Thursday, April 13, 2006


Meeting in Bloodfoot Palisades

Was there an earthquake? I can't believe I forgot to check. Nels missed three days of work to keep an eye on the situation. Supposedly, you can tell if you see the edges of paper curl up. I must not be doing it right.

"My notepaper will not stay flat," my character (the falconeer) said once he hoofed it up the hill, out in the biting wind. He clutched tightly to his jerkin, rubbing it to keep warm. The graphics were superb. I should splurge and get the goggles. "I mean, am I supposed to be flattening this stuff back out? Or does that just piss off the tectonic plates to no distant end?"

Nels' character (the chancellor) looked up from a parchment, whereon is written a spell he was memorizing. "Dear brother, what thinkest thee? I have said, and repeated, in no uncertain terms, that the boilings of the Earth do awake this very night. Behold the very quickness in mine eyes. Dost thy blood not quiver at the sight?"

I was on my office computer, he at home on his Burroughs V-A machine. We found a spot on the outskirts of Grimalkin to meet, deep inside Bloodfoot Palisades, an online roleplaying game. I'm only on for a few moments, when things get slow back in reality. Where I volunteer at a lamp restoration center.

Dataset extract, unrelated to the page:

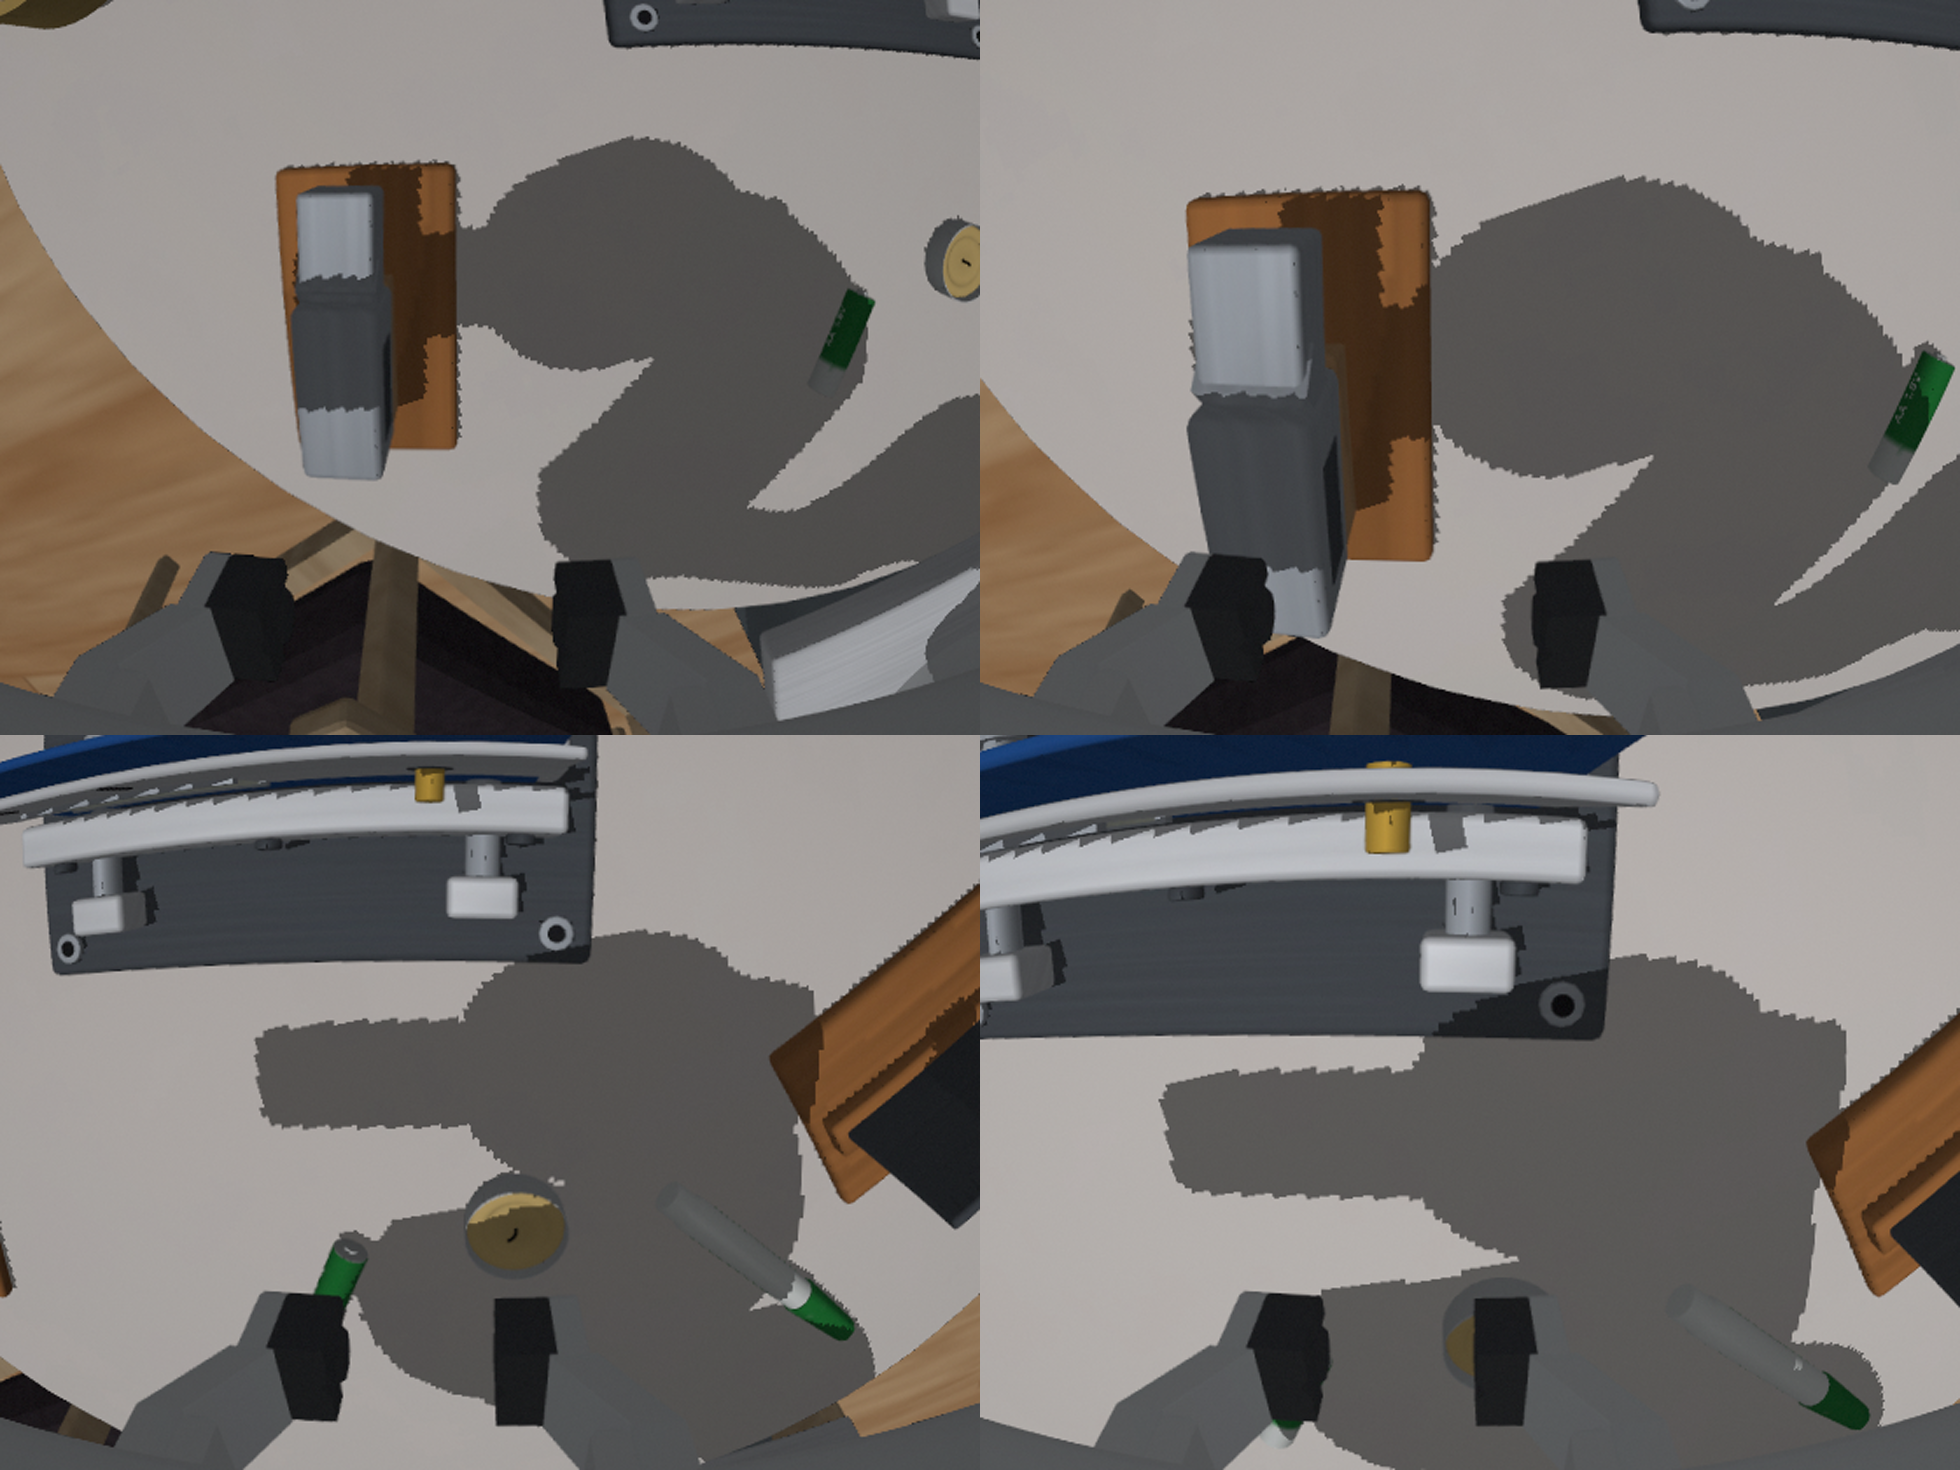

"Well, how does it work?" I asked, pressing the hotkeys which scan the sky for my bird of prey. "If the paper curls, there's an earthquake. But if it doesn't curl, then there's no earthquake. And if the paper curls into a roll, that must be a massive earthquake, the sort where you die first from whiplash, then from crushing."

"Be at ease on the matter," spoke the chancellor, stroking his chin with a single, fat, jewel-encrusted finger. And, furthermore, laughed. "Dear one, brother of mine, how it amuses me to see you so concerned in matters seismological! Oh, the paramount valour expressed in every nerve! Thou art a portrait of solemn fright! Dear, dear. How great the stakes must seem to a mere falconeer. Even now, thou hast let thine worry possess thee, thy tremble has stayed thy senses, and now I have captured thy falcon!" My old friend and humble bird, Myrgrepphin, alighted on the chancellor's white hair, wearing a new mole of betrayal just to the left of his beak. The chancellor handed me his parchment and, written upon it, were the hotkeys which scan the sky for his associates' birds of prey.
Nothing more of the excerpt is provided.